Disputa por controle da campanha de Bolsonaro provoca um racha interno

Jair Bolsonaro

Bolsonaro agora tem de se livrar do chamado “fogo amigo”

Deu em O Tempoq
(Estadão Conteúdo)

Uma disputa pelos rumos da candidatura de Jair Bolsonaro (PSL) provocou divisão no comando da campanha do candidato – líder nas pesquisas de intenção de voto no cenário sem o ex-presidente da República Luiz Inácio Lula da Silva. Nos últimos dias, as diferenças ficaram explícitas em temas como o comparecimento do candidato a debates e a escolha do vice da chapa presidencial.

Um dos grupos é formado por antigos seguidores de Bolsonaro e reúne seus filhos e assessores egressos das Forças Armadas. A outra ala tem políticos do PSL, legenda à qual o parlamentar se filiou em março deste ano.

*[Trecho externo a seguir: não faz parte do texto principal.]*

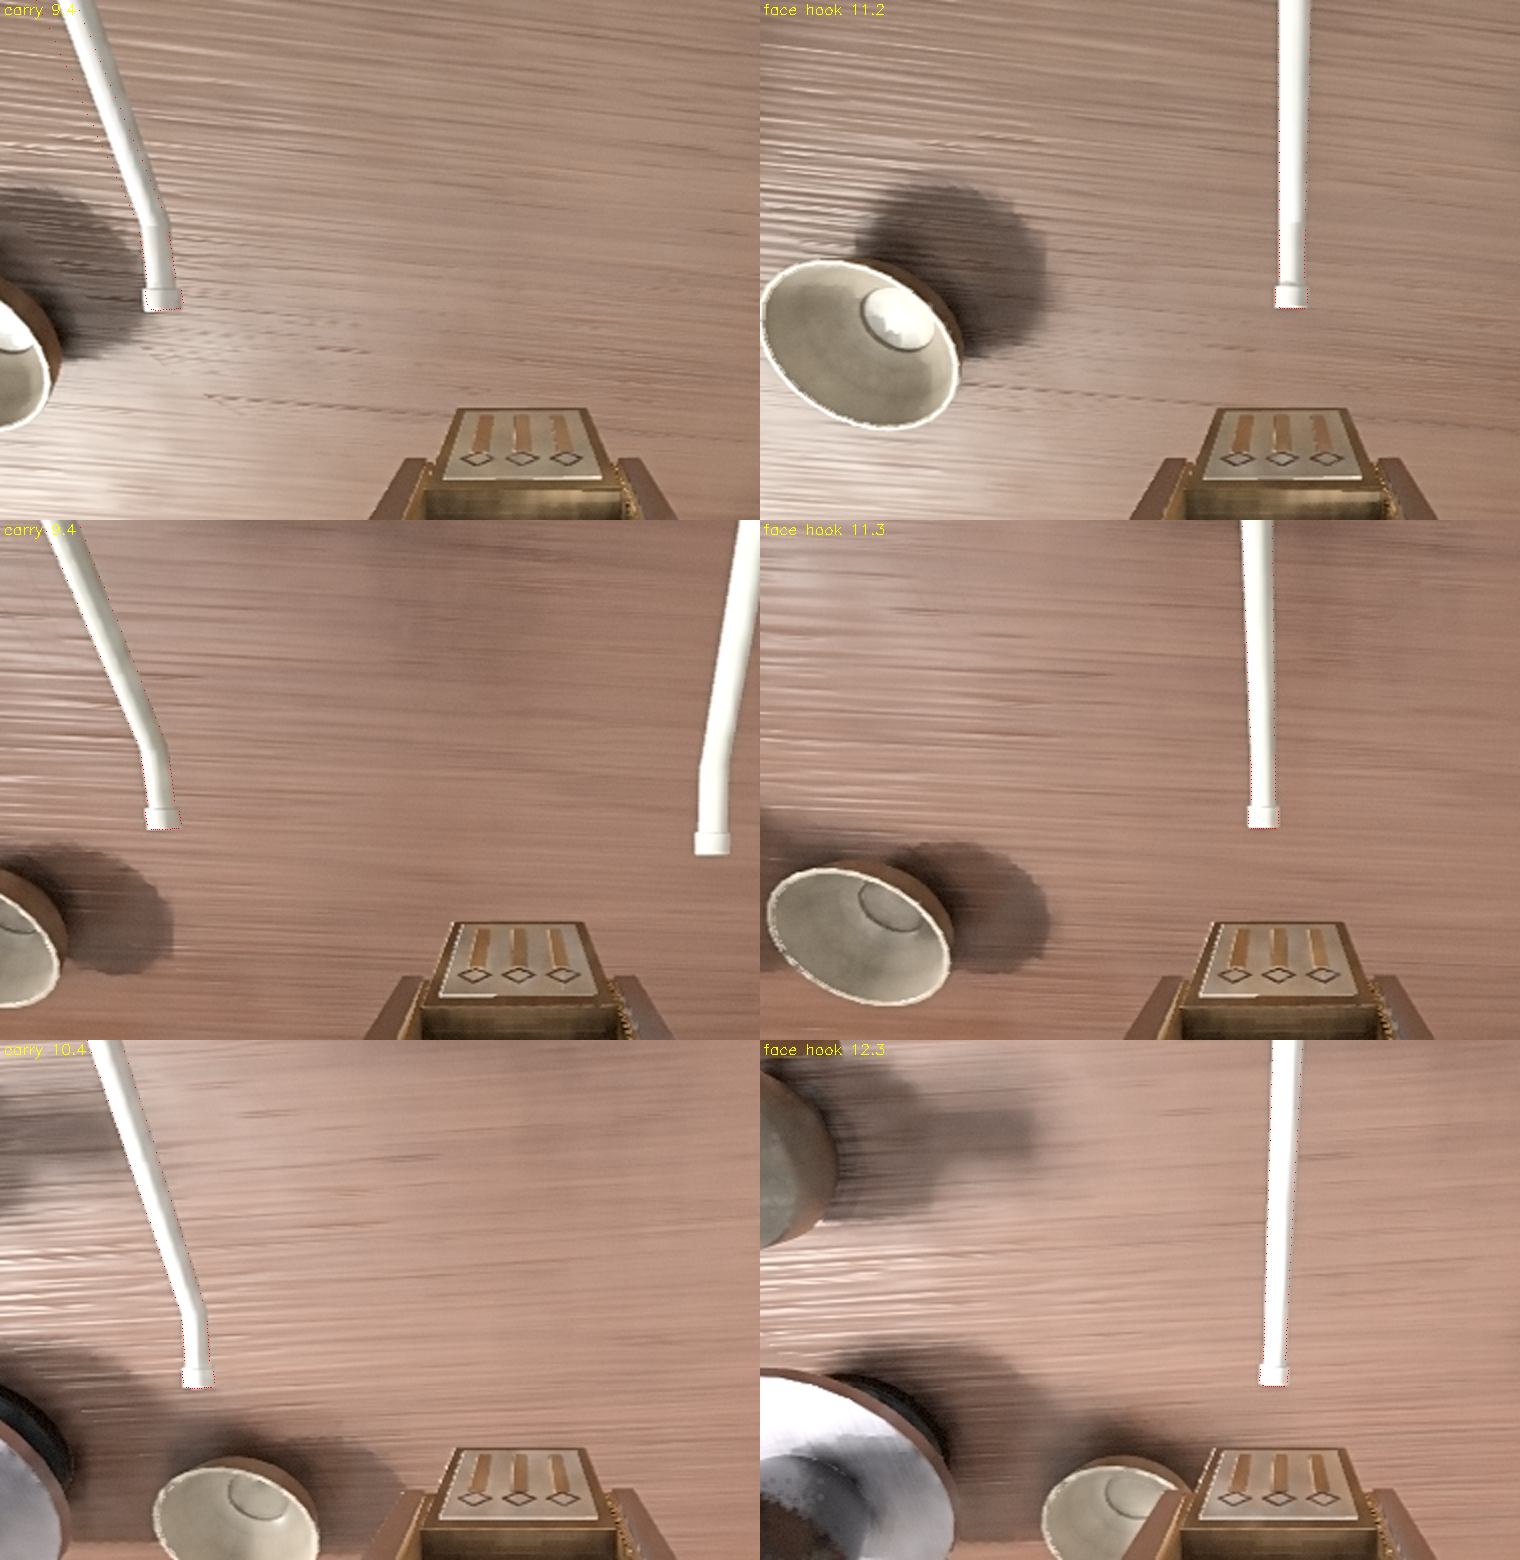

FAMÍLIA X PSL – O grupo formado pelos irmãos Eduardo Bolsonaro (deputado federal por São Paulo), Flávio (estadual no Rio) e Carlos (vereador na capital fluminense) tenta evitar que o presidenciável adote recomendações do presidente do PSL, Gustavo Bebianno, e do vice, Julian Lemos.

Em geral, quando os dois tomam alguma decisão, enfrentam oposição e críticas do trio, que tenta influenciar o pai. Frequentemente, Bolsonaro adota posição intermediária ou muda de rumo seguidas vezes, com decisões ou declarações contraditórias.

A divergência mais recente ocorreu na quinta-feira, quando Bebianno anunciou que Bolsonaro não participaria mais de debates nos meios de comunicação, durante agenda no interior de São Paulo. Minutos depois, o candidato disse que não faltaria aos confrontos já agendados.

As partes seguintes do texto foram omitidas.